Estaba cercana la muerte de todo
y de todos. Un atisbo de nardos y lirios relampagueaba chiquito en las lágrimas
de vidrio de la vieja araña del comedor. Los átomos de polvo en suspensión
sedimentaban su vuelo sobre la alfombra otrora refulgente de vívidos colores y
hoy convertida en un grueso sudario gris y ajado sobre el crujiente entarimado,
donde las termitas orquestan una ínfima y constante sinfonía de percusiones
mínimas y destructivas. Ya murieron los abuelos, mis padres, mis tíos; mis
primos se fueron desperdigando para no volver; hasta siento la ausencia de los
hermanos que nunca tuve. Regreso al caserón familiar, ajeno a su decadencia, a
la decrepitud de sus espacios, al llanto oxidado de sus espejos, ajeno a la
mezcla de olores ya vividos, impregnadas sus paredes de gritos, voces, risas,
confidencias, secretos y recuerdos.
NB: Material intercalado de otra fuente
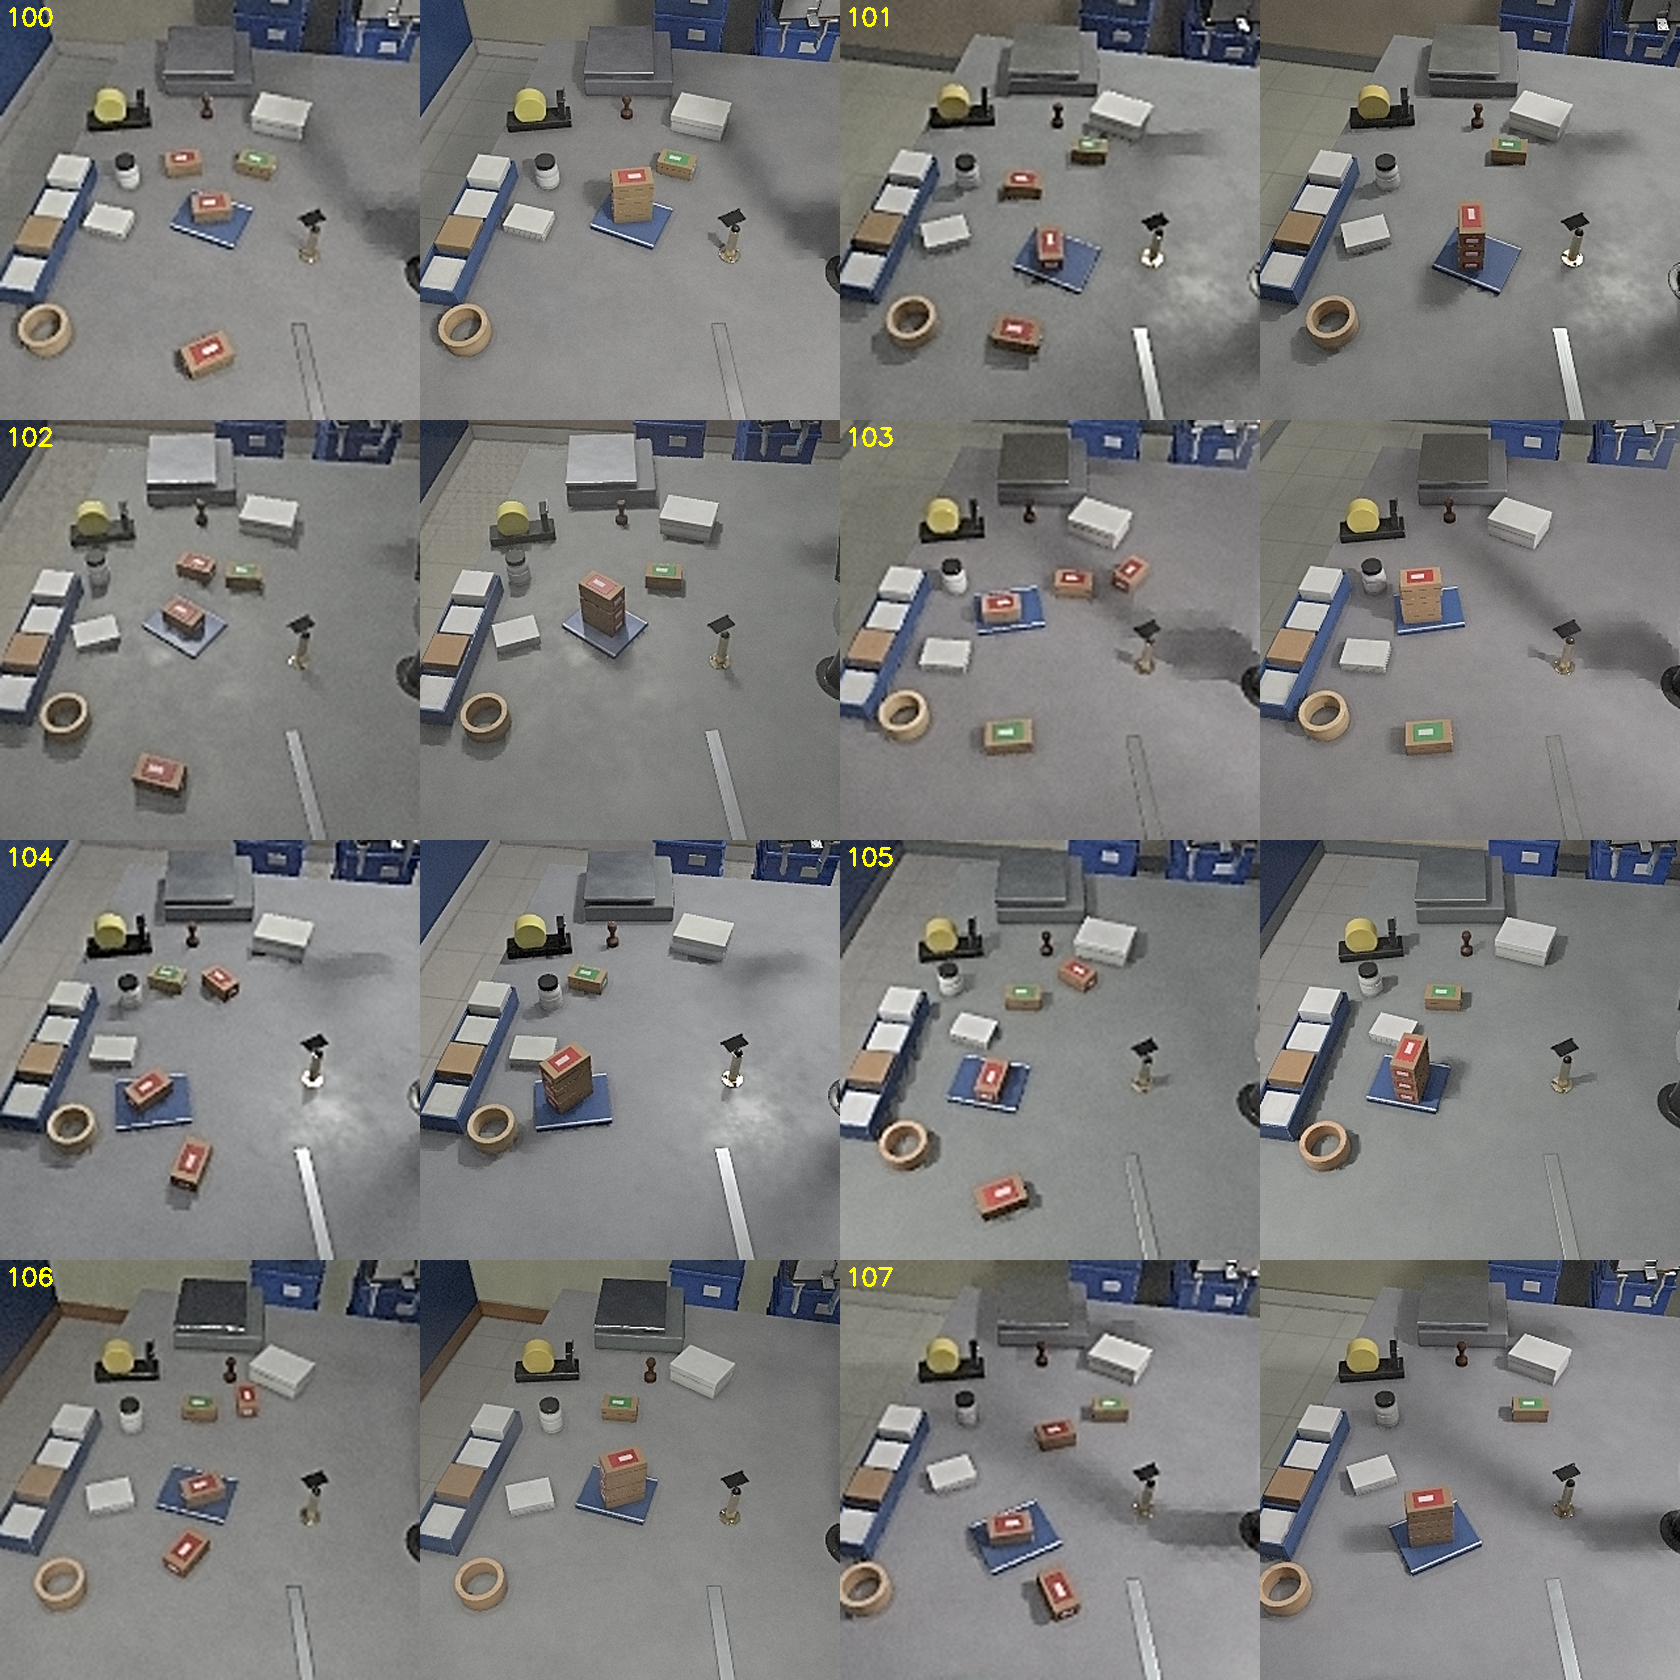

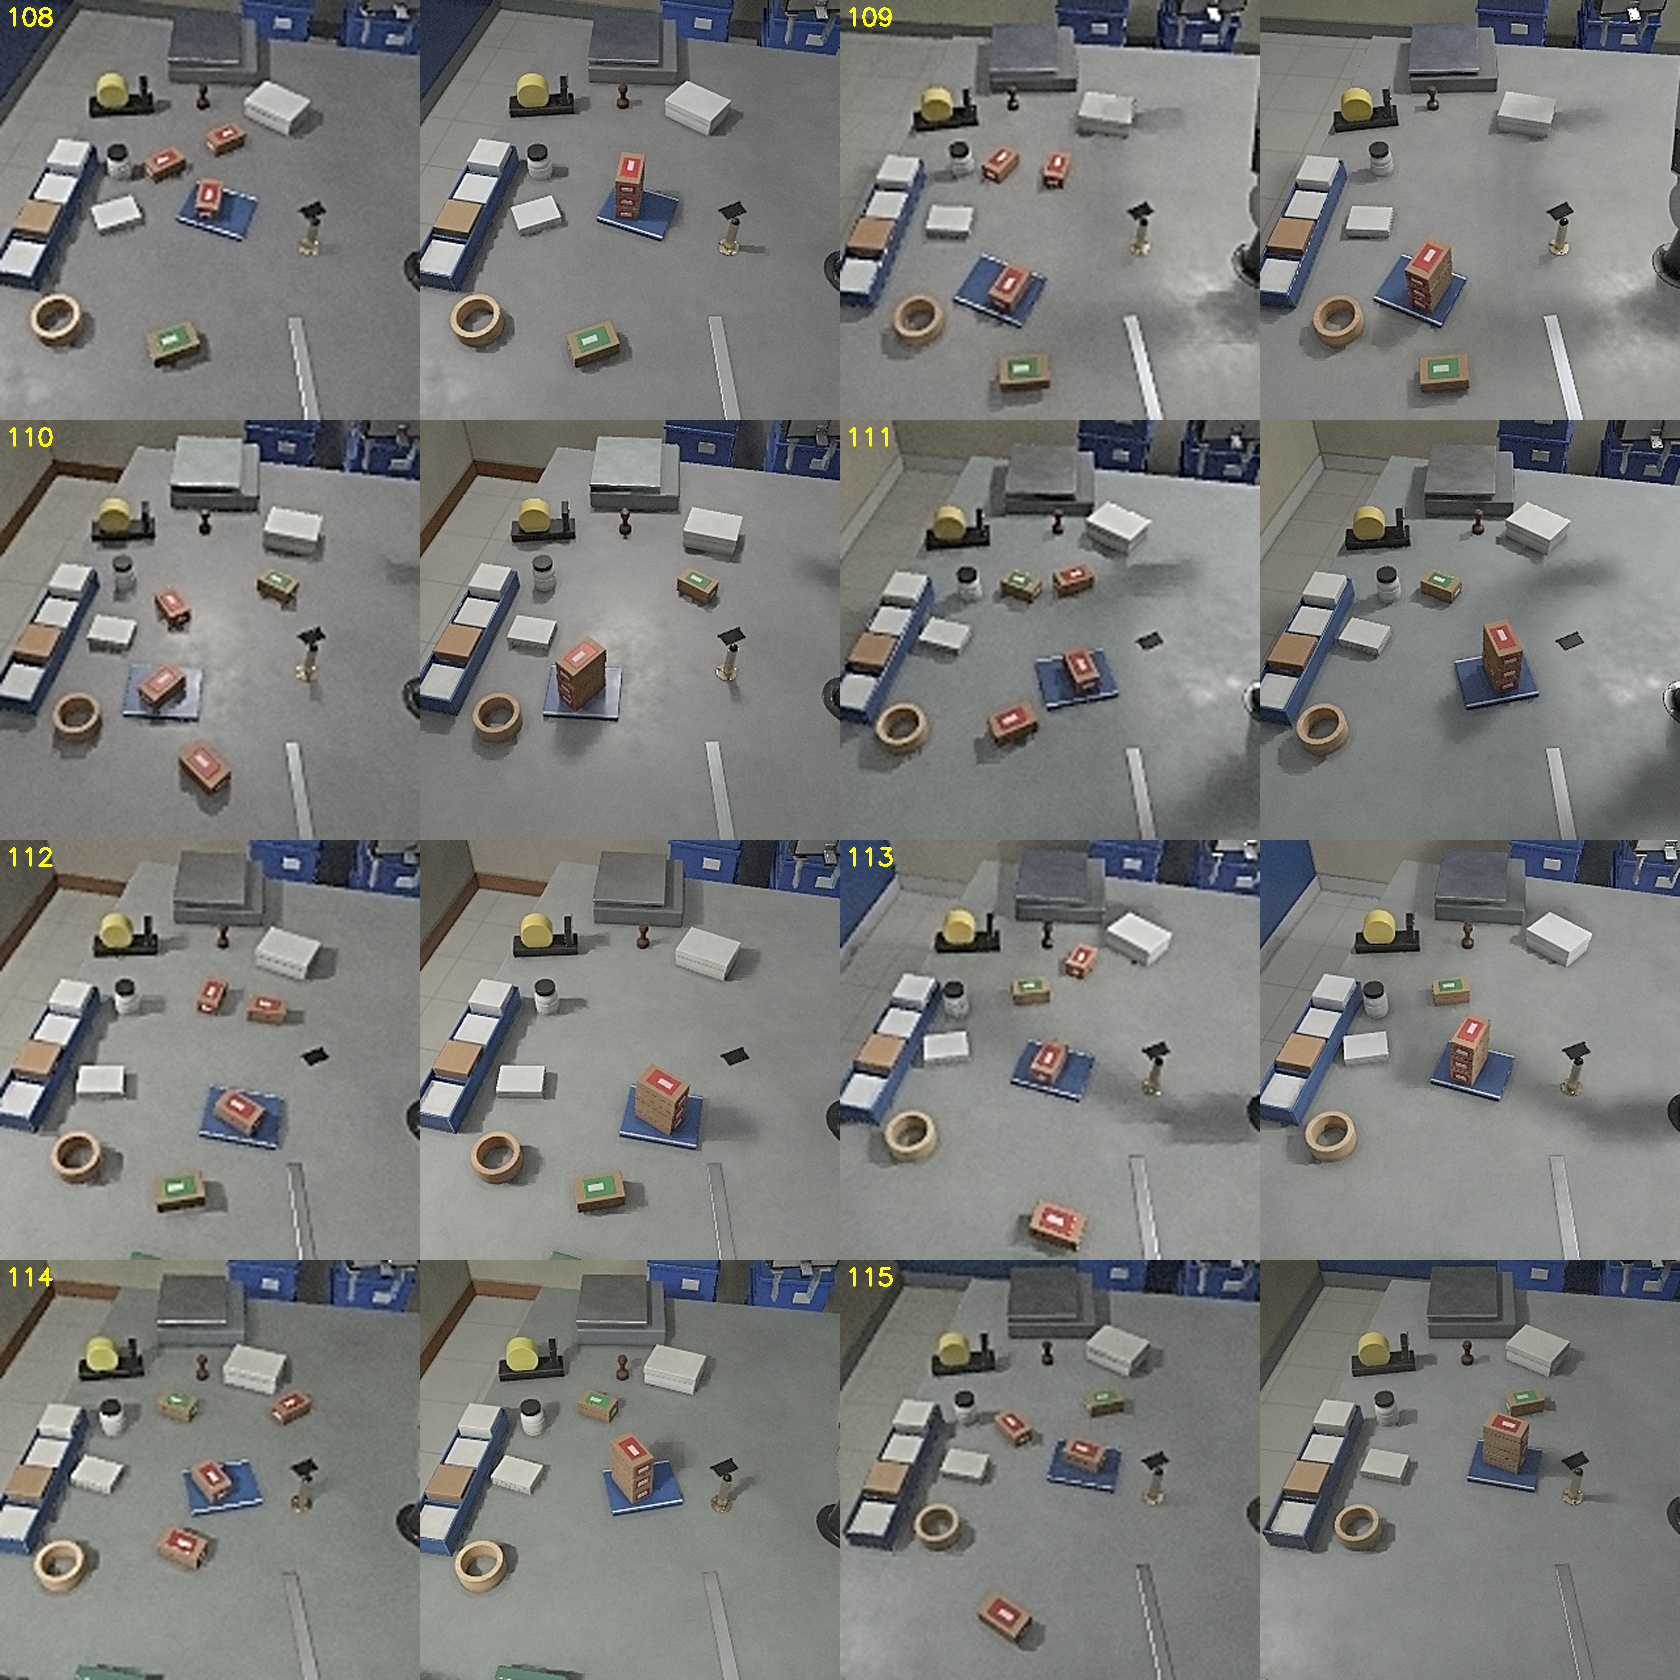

Los pasos perdidos se abisman en
habitaciones oscuras, fenecidas en una verde y acuosa tiniebla, ahogadas en su
tedio irredento, plegadas a un tiempo que se hace eterno en las tardes
infinitas del domingo; ámbitos domésticos que se aclimatan con tristeza a una
vida de silencio, de fantasmas imposibles, de murmullos disonantes. A través de
un ventanal, el jardín que rodea la casa deviene en manglar lujurioso de
espinos, cardos y malas hierbas, que trepa por los ríspidos manzanos
envejecidos y asolan la tierra desvencijada y vencida. Me asomo a los
dormitorios, al salón, a la cocina, a las dependencias del servicio, me asomo a
los balcones para divisar un crepúsculo ceniciento de noviembre, con un mar que
se intuye tras la formación estricta de un grupo de álamos y los pocos y pobres
sauces que se precipitan al borde del acantilado. El frío es húmedo, ventoso,
con presagios de chubasco; la carretera que acerca al pueblo es una culebra
muerta en su gris inmovilidad. Hay graznidos de gaviotas que no se ven. Algo
más allá de la verja herrumbrosa de la entrada, al lado de mi coche veo a un
hombre que parece un árbol en su extraño estatismo, en su verticalidad y hasta
en su naturaleza. Me mira sin verme, me sabe en el balcón y me ignora como si
mi presencia fuera sólo un accidente pasajero y sin consecuencias. En un
momento, tras un tiempo sin medida, se agacha y coge con su mano nudosa un
puñado de tierra seca, se levanta y la deja fluir entre sus dedos, provocando
este gesto una estela volátil de polvo que se pierde entre la bruma de
matorrales. Una sonrisa triste se dibuja en el mapa arrugado de su cara. Comienza
a llover de manera brusca, inopinada, el hombre se da la vuelta y con extrema lentitud
se aleja sendero arriba.
Estaba
cercana la muerte de todo y de todos.